The trial judge, in overruling the ground of the motion for new trial based on his failure to charge on the presumption of innocence, gives a statement of his view with respect to the evidence, and makes a strong presentation of his resultant view of the law on the question here dealt with. This portion of the order, adopted by the Attorney-General, is quoted in full. The Solicitor-General takes the position, "We know that in all criminal cases, except homicide cases where human life has been taken, that the defendant is presumed to be innocent. However, no such presumption is with a defendant in a homicide case, and when the State proves that the defendant killed the person named in the indictment, in the county and in the manner alleged, the
defendant is presumed to be guilty, and the burden is shifted to defendant to show justification." The portion of the order by the trial judge above referred to is as follows: "At the time of the trial, the court was of the opinion, and still is of the opinion, that it was not proper to charge on the presumption of innocence, under the evidence for the State and the statements of the defendants.
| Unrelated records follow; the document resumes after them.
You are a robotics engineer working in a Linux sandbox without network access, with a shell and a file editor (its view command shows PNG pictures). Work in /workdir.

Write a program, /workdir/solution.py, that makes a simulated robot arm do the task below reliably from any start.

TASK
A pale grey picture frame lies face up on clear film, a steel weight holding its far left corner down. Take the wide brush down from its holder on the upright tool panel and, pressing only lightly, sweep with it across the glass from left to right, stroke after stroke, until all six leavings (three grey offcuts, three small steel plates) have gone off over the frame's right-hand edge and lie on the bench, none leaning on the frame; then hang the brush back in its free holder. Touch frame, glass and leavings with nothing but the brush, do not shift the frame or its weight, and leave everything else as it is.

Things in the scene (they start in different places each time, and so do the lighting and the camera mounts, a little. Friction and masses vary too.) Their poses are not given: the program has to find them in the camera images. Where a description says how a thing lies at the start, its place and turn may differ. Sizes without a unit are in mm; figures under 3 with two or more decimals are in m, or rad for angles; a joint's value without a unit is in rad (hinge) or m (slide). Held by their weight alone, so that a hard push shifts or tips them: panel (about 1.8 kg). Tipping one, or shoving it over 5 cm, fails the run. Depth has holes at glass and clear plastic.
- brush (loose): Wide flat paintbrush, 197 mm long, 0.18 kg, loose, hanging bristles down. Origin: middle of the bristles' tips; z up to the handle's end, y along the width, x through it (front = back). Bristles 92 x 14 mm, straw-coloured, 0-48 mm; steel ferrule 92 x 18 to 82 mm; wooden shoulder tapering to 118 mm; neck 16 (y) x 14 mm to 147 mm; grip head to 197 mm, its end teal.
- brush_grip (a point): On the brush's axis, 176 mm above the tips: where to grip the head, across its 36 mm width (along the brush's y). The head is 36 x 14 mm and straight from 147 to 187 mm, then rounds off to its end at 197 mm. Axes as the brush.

The court concedes that in a great majority of criminal cases it is mandatory upon the court to charge the rule referred to. However, this being a homicide case and it appearing without dispute that the defendants killed the deceased, the burden rested upon them to make out such instances of justification, mitigation, or excuse. In this kind of case, under the undisputed evidence introduced by the State, it would seem to be confusing, if anything, to charge the jury on this rule when the undisputed evidence showed that the defendants killed the deceased, under circumstances which showed the deliberate intention on the part of the defendants to unlawfully kill the deceased without a semblance of justification, mitigation, or alleviation, which evidence clearly placed the burden upon the defendants to make out circumstances of justification, mitigation, or alleviation, which they utterly failed to do. In the view of this court, under the evidence in this case as to the killing of the deceased, it was incumbent upon the court to charge the jury that the burden rested upon the defendants to make out such circumstances of justification, mitigation, and alleviation, to the reasonable satisfaction of the jury, unless those circumstances appeared from evidence against them, it not being even contended that such circumstances were made out by the evidence against them, and in the opinion of the court, the rule of the presumption of innocence was properly adjudged to be superseded by the rule of the presumption of malice obtaining against these defendants under the undisputed evidence as to the killing of the deceased. It would seem that the court could decide as a matter of law in a case of this kind that the rule of presumption of innocence had been overcome and that the burden rested upon defendants. It would seem useless to charge the jury in one breath that the defendants were presumed to be innocent, and thereafter charge them that the killing was presumed to be malicious unless circumstances of justification, mitigation, or alleviation were made
out by the defendants, when no such circumstances were shown or attempted to be shown."